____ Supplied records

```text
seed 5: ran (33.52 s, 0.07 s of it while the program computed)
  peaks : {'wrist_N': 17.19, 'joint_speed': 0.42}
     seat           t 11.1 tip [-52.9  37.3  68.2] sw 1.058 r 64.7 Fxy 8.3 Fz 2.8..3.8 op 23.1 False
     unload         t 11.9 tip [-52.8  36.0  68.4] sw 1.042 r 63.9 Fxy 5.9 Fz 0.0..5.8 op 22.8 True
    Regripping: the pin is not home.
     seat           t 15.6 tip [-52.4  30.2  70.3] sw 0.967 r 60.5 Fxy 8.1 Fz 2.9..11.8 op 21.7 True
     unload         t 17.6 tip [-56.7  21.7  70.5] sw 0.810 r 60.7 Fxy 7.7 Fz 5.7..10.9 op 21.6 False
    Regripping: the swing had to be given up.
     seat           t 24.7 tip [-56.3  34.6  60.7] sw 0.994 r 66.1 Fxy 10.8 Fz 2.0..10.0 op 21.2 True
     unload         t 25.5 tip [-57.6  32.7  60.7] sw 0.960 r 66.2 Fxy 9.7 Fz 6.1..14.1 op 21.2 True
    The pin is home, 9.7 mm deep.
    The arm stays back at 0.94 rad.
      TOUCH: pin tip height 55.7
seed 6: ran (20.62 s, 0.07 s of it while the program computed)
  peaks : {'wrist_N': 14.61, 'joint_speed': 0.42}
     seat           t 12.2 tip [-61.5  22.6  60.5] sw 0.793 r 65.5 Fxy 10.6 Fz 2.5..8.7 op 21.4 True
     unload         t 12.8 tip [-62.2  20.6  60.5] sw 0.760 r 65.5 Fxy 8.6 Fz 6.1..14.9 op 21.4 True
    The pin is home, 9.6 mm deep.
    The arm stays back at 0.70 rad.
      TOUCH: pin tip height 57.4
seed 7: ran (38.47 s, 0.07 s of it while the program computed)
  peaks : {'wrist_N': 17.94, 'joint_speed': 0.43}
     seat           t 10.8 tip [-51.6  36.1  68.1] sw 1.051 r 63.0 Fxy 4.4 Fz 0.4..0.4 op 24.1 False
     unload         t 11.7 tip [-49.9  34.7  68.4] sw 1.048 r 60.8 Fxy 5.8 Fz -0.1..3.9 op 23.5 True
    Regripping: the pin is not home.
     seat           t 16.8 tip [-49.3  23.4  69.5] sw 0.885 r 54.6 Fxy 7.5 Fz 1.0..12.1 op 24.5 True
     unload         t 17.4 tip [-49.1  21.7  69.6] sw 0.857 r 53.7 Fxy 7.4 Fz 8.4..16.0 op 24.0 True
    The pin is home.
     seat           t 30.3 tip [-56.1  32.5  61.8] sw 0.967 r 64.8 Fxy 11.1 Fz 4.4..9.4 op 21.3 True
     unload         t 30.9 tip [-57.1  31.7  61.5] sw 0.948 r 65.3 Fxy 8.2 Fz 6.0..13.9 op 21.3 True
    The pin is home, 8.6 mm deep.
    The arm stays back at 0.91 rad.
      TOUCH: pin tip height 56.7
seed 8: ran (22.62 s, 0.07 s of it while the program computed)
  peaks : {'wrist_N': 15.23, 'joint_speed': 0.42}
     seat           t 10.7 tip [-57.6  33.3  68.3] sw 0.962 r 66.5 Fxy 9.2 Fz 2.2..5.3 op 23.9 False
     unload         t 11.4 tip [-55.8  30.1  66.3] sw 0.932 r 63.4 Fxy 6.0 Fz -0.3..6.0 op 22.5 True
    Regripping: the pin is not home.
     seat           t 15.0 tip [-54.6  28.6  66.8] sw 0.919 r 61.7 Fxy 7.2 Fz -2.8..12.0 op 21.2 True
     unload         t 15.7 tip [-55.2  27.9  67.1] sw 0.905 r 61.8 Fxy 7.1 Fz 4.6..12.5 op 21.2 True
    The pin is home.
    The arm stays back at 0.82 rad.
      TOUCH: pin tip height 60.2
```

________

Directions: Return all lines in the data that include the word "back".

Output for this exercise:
    The arm stays back at 0.94 rad.
    The arm stays back at 0.70 rad.
    The arm stays back at 0.91 rad.
    The arm stays back at 0.82 rad.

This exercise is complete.